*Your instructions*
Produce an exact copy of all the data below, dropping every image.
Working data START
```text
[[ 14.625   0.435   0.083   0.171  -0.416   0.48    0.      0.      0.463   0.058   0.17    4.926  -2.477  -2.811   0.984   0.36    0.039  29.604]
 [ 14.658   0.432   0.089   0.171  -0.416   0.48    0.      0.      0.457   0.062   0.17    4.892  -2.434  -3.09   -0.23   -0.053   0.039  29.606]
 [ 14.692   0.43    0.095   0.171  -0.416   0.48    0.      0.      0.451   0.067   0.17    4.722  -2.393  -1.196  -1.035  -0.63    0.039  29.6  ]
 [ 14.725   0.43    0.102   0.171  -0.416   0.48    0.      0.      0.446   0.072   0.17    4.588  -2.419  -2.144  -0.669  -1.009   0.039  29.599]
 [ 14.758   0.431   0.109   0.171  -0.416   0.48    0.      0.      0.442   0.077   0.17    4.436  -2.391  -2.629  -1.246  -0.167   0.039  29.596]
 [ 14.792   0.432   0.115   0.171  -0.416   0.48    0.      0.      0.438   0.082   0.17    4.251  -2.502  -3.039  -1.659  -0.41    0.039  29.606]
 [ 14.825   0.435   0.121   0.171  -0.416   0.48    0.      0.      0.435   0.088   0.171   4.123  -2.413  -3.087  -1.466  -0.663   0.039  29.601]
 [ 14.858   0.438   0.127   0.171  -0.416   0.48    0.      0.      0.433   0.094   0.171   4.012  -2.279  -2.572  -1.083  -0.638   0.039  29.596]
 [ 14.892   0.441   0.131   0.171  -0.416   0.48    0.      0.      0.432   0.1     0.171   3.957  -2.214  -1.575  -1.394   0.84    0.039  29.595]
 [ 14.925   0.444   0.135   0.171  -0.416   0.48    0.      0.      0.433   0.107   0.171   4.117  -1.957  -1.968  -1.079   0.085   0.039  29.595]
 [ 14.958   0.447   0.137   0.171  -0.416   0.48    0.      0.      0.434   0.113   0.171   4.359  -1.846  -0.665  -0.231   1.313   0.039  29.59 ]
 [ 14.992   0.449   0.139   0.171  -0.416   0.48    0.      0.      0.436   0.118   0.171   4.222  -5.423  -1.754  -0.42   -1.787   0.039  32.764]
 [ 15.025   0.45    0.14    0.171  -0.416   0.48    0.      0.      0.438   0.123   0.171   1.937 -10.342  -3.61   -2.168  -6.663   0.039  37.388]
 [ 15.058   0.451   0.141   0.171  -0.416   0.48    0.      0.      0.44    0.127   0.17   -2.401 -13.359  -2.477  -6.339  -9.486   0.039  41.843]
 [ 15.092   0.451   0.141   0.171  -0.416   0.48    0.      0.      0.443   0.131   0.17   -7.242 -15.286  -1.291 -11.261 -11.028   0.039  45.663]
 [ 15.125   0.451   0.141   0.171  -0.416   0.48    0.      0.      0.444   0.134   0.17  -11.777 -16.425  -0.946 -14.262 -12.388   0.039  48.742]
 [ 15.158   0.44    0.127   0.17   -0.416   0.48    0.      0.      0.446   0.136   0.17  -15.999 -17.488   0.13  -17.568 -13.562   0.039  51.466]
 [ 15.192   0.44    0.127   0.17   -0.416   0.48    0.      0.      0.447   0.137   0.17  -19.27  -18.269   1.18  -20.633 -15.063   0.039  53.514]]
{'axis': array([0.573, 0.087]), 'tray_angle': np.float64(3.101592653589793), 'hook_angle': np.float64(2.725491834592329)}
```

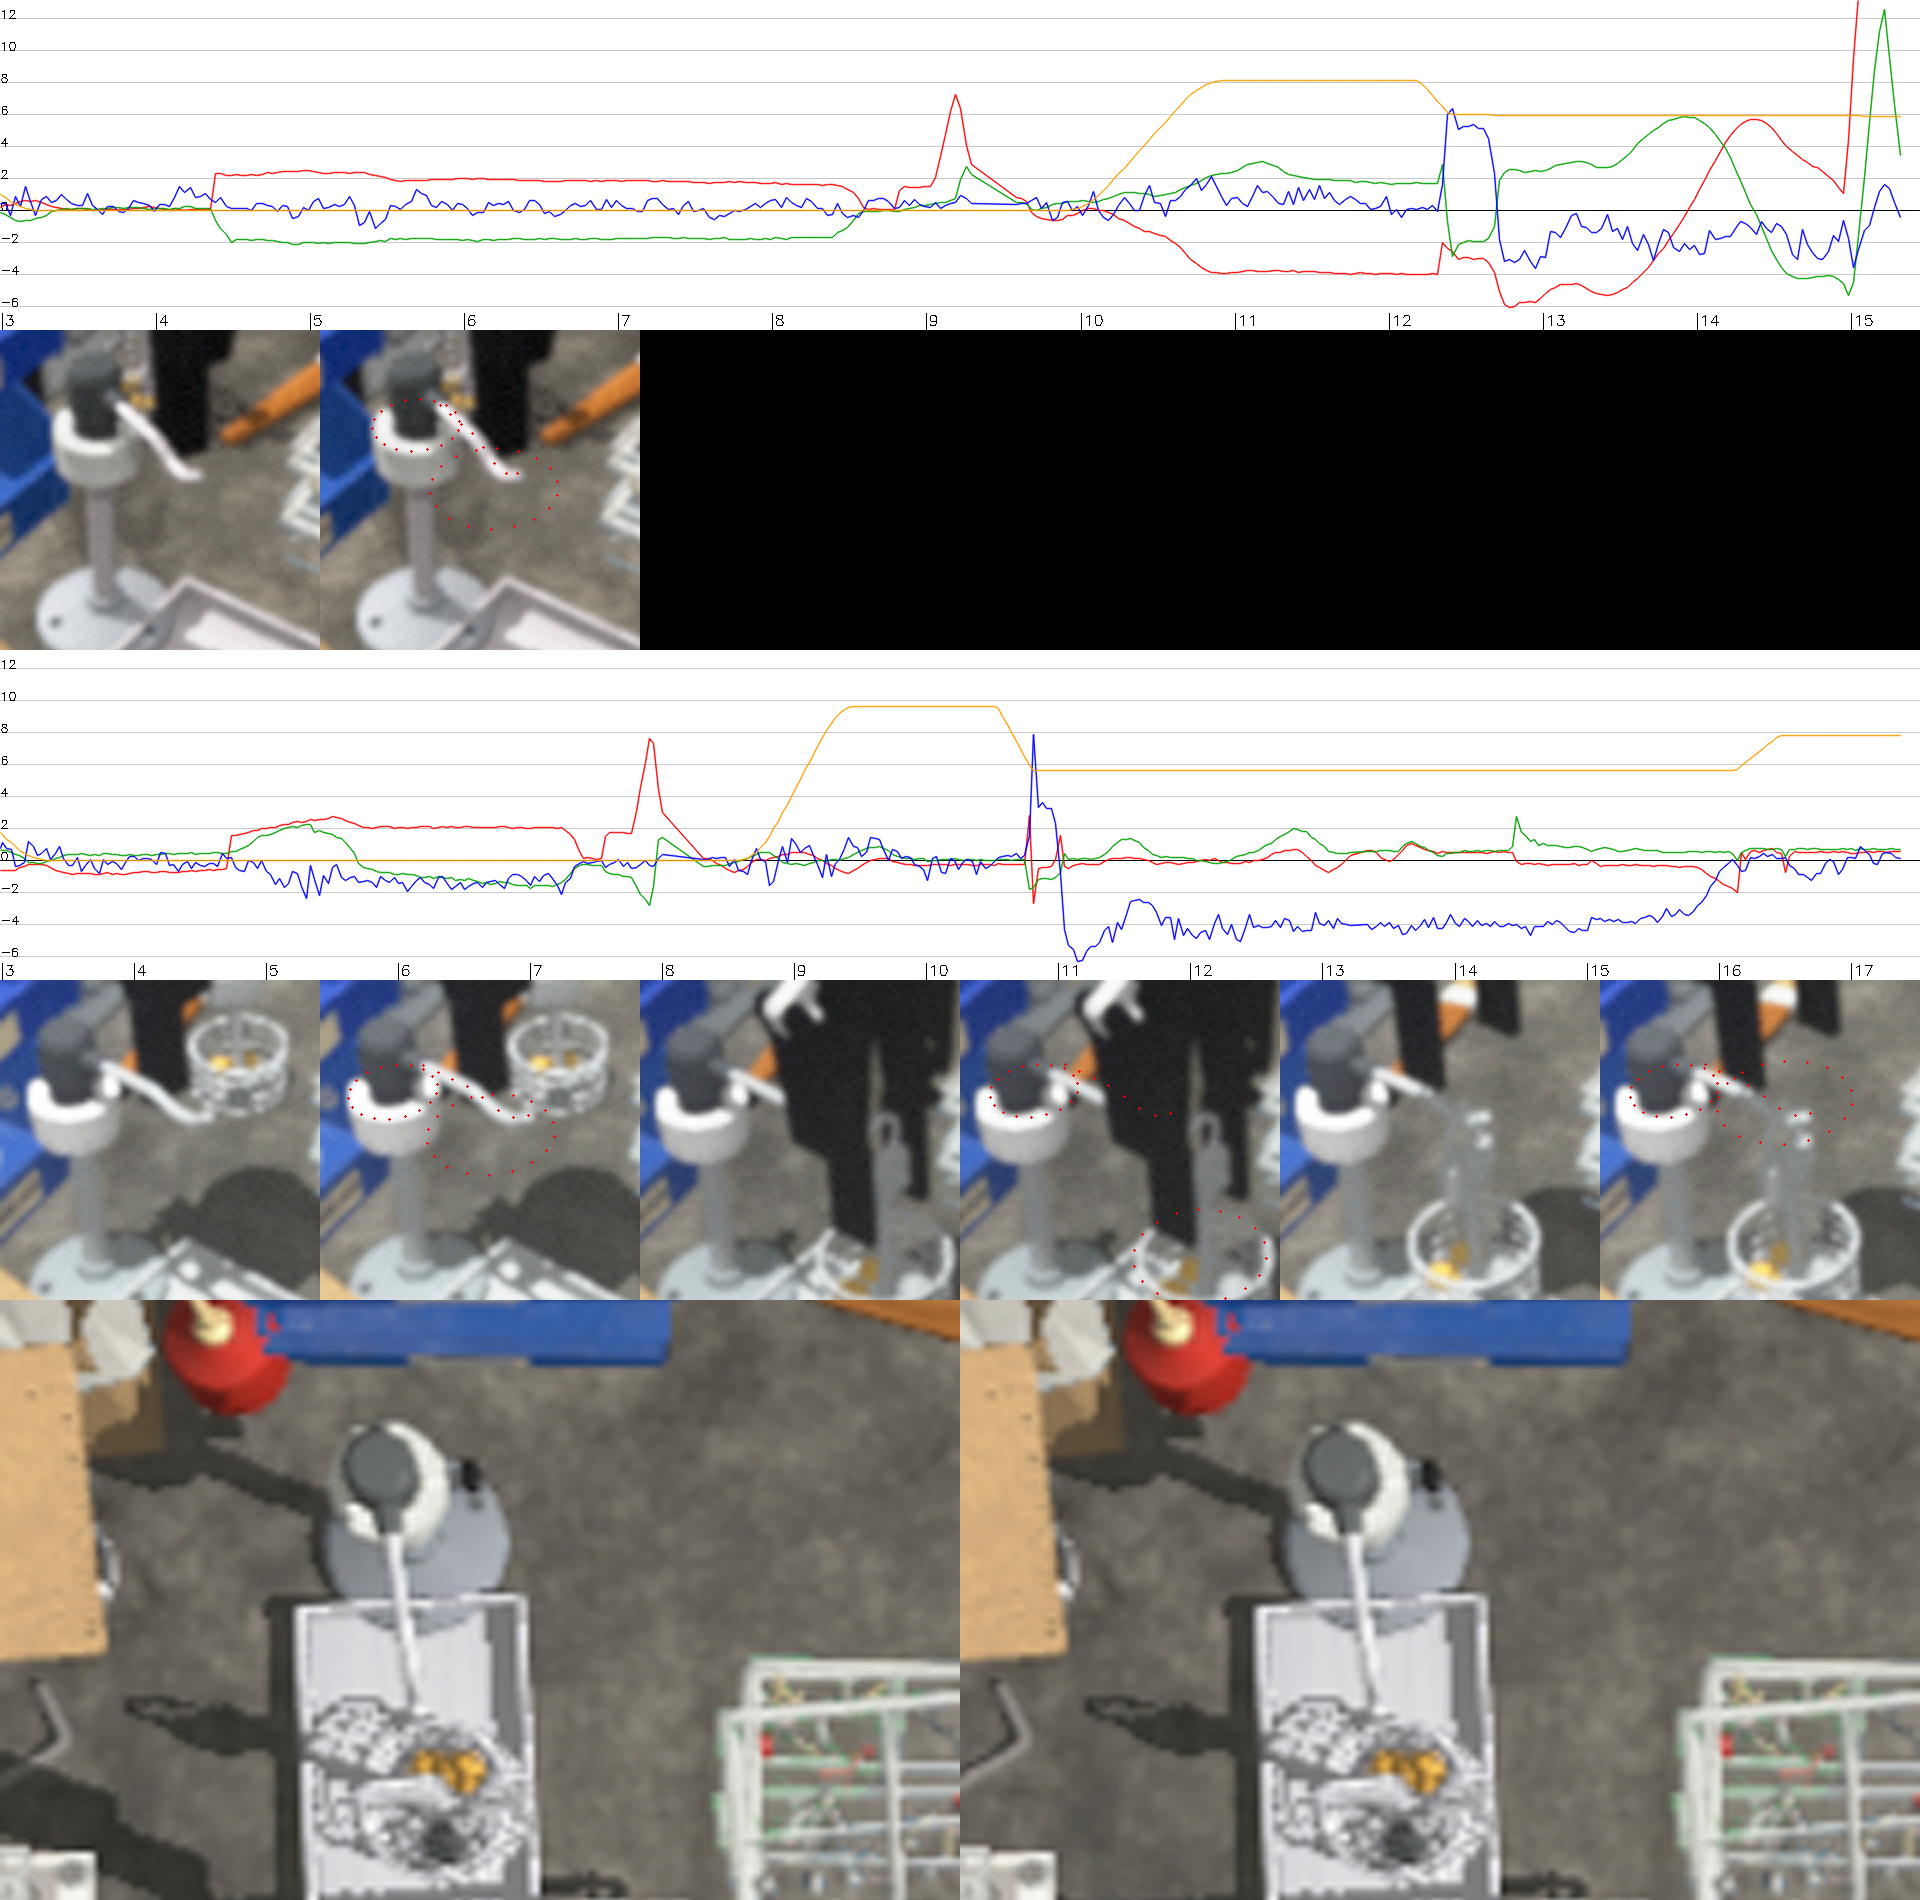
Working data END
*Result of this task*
```text
[[ 14.625   0.435   0.083   0.171  -0.416   0.48    0.      0.      0.463   0.058   0.17    4.926  -2.477  -2.811   0.984   0.36    0.039  29.604]
 [ 14.658   0.432   0.089   0.171  -0.416   0.48    0.      0.      0.457   0.062   0.17    4.892  -2.434  -3.09   -0.23   -0.053   0.039  29.606]
 [ 14.692   0.43    0.095   0.171  -0.416   0.48    0.      0.      0.451   0.067   0.17    4.722  -2.393  -1.196  -1.035  -0.63    0.039  29.6  ]
 [ 14.725   0.43    0.102   0.171  -0.416   0.48    0.      0.      0.446   0.072   0.17    4.588  -2.419  -2.144  -0.669  -1.009   0.039  29.599]
 [ 14.758   0.431   0.109   0.171  -0.416   0.48    0.      0.      0.442   0.077   0.17    4.436  -2.391  -2.629  -1.246  -0.167   0.039  29.596]
 [ 14.792   0.432   0.115   0.171  -0.416   0.48    0.      0.      0.438   0.082   0.17    4.251  -2.502  -3.039  -1.659  -0.41    0.039  29.606]
 [ 14.825   0.435   0.121   0.171  -0.416   0.48    0.      0.      0.435   0.088   0.171   4.123  -2.413  -3.087  -1.466  -0.663   0.039  29.601]
 [ 14.858   0.438   0.127   0.171  -0.416   0.48    0.      0.      0.433   0.094   0.171   4.012  -2.279  -2.572  -1.083  -0.638   0.039  29.596]
 [ 14.892   0.441   0.131   0.171  -0.416   0.48    0.      0.      0.432   0.1     0.171   3.957  -2.214  -1.575  -1.394   0.84    0.039  29.595]
 [ 14.925   0.444   0.135   0.171  -0.416   0.48    0.      0.      0.433   0.107   0.171   4.117  -1.957  -1.968  -1.079   0.085   0.039  29.595]
 [ 14.958   0.447   0.137   0.171  -0.416   0.48    0.      0.      0.434   0.113   0.171   4.359  -1.846  -0.665  -0.231   1.313   0.039  29.59 ]
 [ 14.992   0.449   0.139   0.171  -0.416   0.48    0.      0.      0.436   0.118   0.171   4.222  -5.423  -1.754  -0.42   -1.787   0.039  32.764]
 [ 15.025   0.45    0.14    0.171  -0.416   0.48    0.      0.      0.438   0.123   0.171   1.937 -10.342  -3.61   -2.168  -6.663   0.039  37.388]
 [ 15.058   0.451   0.141   0.171  -0.416   0.48    0.      0.      0.44    0.127   0.17   -2.401 -13.359  -2.477  -6.339  -9.486   0.039  41.843]
 [ 15.092   0.451   0.141   0.171  -0.416   0.48    0.      0.      0.443   0.131   0.17   -7.242 -15.286  -1.291 -11.261 -11.028   0.039  45.663]
 [ 15.125   0.451   0.141   0.171  -0.416   0.48    0.      0.      0.444   0.134   0.17  -11.777 -16.425  -0.946 -14.262 -12.388   0.039  48.742]
 [ 15.158   0.44    0.127   0.17   -0.416   0.48    0.      0.      0.446   0.136   0.17  -15.999 -17.488   0.13  -17.568 -13.562   0.039  51.466]
 [ 15.192   0.44    0.127   0.17   -0.416   0.48    0.      0.      0.447   0.137   0.17  -19.27  -18.269   1.18  -20.633 -15.063   0.039  53.514]]
{'axis': array([0.573, 0.087]), 'tray_angle': np.float64(3.101592653589793), 'hook_angle': np.float64(2.725491834592329)}
```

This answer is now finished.